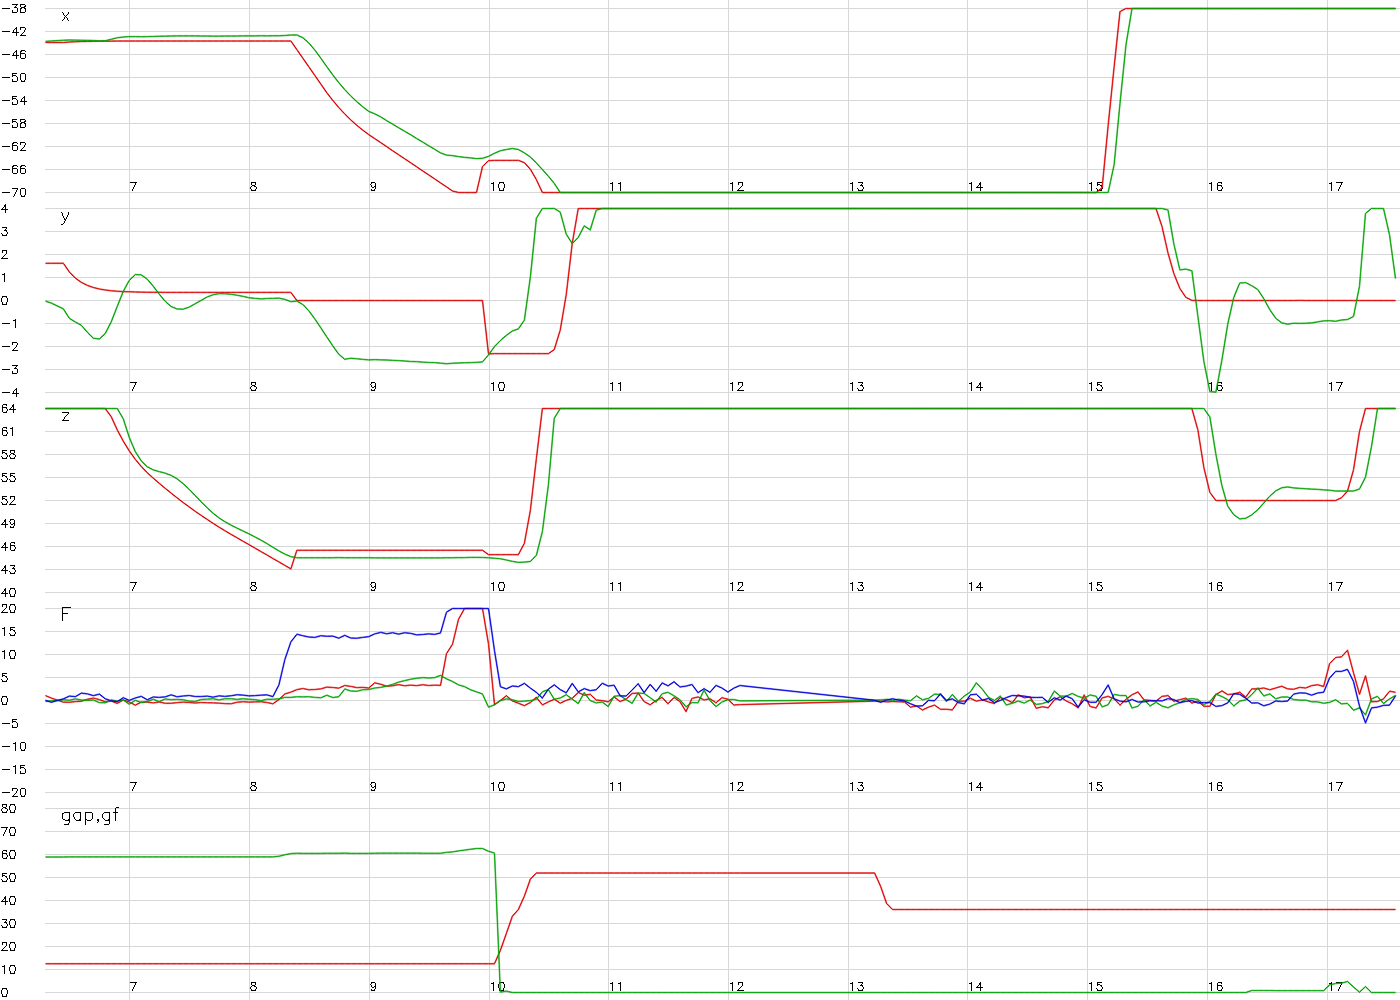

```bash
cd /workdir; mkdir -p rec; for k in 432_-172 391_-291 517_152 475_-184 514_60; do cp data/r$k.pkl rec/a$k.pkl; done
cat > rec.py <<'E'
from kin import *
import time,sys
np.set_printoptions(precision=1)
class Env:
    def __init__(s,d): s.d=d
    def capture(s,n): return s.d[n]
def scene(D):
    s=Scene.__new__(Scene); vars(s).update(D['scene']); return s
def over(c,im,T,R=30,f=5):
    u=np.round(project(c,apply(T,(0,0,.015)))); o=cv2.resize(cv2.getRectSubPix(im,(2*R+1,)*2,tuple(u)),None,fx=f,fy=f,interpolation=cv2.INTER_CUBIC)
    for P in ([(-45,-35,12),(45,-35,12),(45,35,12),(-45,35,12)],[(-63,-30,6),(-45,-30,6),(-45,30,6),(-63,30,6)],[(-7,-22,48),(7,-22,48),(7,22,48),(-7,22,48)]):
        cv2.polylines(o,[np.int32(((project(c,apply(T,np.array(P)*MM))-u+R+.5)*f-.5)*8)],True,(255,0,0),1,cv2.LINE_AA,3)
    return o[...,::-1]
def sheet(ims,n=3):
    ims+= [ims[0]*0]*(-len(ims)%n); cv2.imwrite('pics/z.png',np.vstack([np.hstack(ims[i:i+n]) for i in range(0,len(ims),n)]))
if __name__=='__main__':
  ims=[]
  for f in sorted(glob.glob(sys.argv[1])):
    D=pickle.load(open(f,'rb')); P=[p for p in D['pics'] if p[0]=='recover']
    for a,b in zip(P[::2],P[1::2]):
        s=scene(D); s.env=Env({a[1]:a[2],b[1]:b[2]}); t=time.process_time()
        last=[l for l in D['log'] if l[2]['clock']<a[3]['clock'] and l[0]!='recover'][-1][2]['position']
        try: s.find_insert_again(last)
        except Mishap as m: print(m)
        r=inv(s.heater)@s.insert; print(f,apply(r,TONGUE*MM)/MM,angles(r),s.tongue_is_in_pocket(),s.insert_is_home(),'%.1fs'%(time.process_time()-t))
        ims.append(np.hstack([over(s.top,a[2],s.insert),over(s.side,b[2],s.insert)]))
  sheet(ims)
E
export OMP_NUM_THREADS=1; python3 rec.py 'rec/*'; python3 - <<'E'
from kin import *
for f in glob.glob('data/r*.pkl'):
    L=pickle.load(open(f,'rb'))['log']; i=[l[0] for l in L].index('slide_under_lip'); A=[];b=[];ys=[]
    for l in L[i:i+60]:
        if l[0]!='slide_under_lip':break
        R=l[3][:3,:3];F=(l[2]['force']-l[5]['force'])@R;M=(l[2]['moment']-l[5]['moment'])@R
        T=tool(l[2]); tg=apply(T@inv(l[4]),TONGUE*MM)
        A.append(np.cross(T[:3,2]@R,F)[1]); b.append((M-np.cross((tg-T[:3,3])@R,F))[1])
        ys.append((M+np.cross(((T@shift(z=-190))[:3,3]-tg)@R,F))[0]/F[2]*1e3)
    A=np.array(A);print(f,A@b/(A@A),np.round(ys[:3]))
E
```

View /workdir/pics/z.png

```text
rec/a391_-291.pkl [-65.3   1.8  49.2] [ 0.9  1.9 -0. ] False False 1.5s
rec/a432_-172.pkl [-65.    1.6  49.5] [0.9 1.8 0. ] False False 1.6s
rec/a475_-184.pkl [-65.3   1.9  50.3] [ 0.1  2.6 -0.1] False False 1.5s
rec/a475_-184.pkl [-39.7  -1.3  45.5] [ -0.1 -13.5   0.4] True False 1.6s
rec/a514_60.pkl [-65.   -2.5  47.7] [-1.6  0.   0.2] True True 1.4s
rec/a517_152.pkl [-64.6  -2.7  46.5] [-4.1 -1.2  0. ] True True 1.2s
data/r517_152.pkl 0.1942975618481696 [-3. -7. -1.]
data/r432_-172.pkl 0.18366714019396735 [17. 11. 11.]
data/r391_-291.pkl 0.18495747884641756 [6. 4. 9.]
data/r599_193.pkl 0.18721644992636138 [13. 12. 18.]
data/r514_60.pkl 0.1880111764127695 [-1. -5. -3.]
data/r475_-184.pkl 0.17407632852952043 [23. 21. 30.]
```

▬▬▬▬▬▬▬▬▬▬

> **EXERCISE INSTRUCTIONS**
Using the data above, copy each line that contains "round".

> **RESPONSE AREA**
    u=np.round(project(c,apply(T,(0,0,.015)))); o=cv2.resize(cv2.getRectSubPix(im,(2*R+1,)*2,tuple(u)),None,fx=f,fy=f,interpolation=cv2.INTER_CUBIC)
    A=np.array(A);print(f,A@b/(A@A),np.round(ys[:3]))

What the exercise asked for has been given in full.